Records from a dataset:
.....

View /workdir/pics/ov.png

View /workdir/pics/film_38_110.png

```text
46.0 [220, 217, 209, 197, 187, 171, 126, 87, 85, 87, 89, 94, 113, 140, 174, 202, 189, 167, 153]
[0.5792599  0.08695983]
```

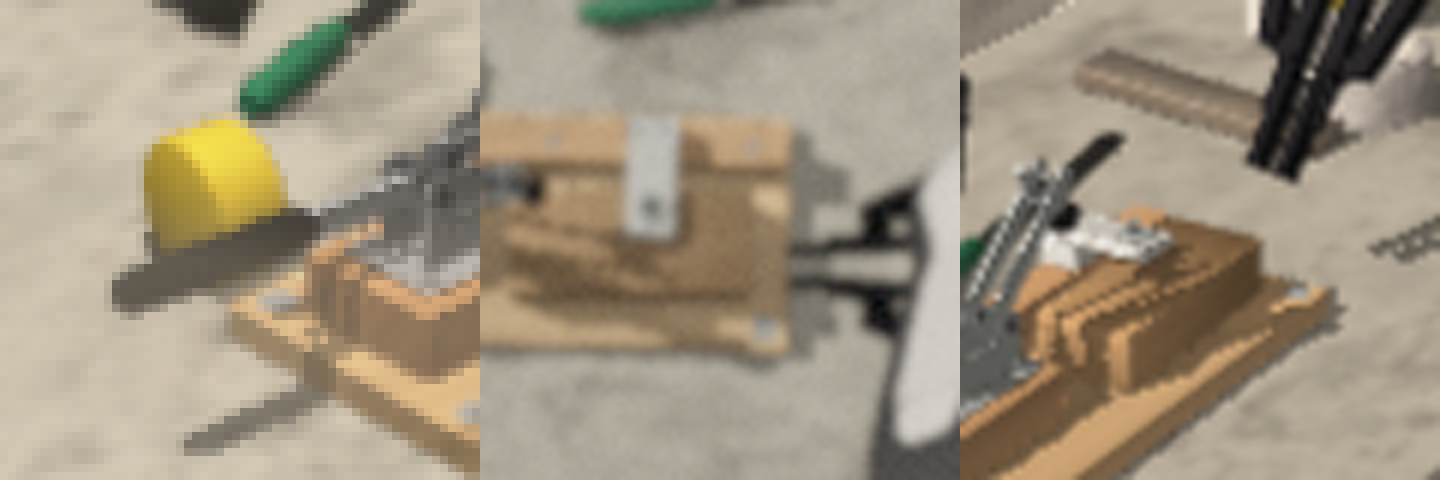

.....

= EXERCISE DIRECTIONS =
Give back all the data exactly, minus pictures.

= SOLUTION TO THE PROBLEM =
View /workdir/pics/ov.png

View /workdir/pics/film_38_110.png

```text
46.0 [220, 217, 209, 197, 187, 171, 126, 87, 85, 87, 89, 94, 113, 140, 174, 202, 189, 167, 153]
[0.5792599  0.08695983]
```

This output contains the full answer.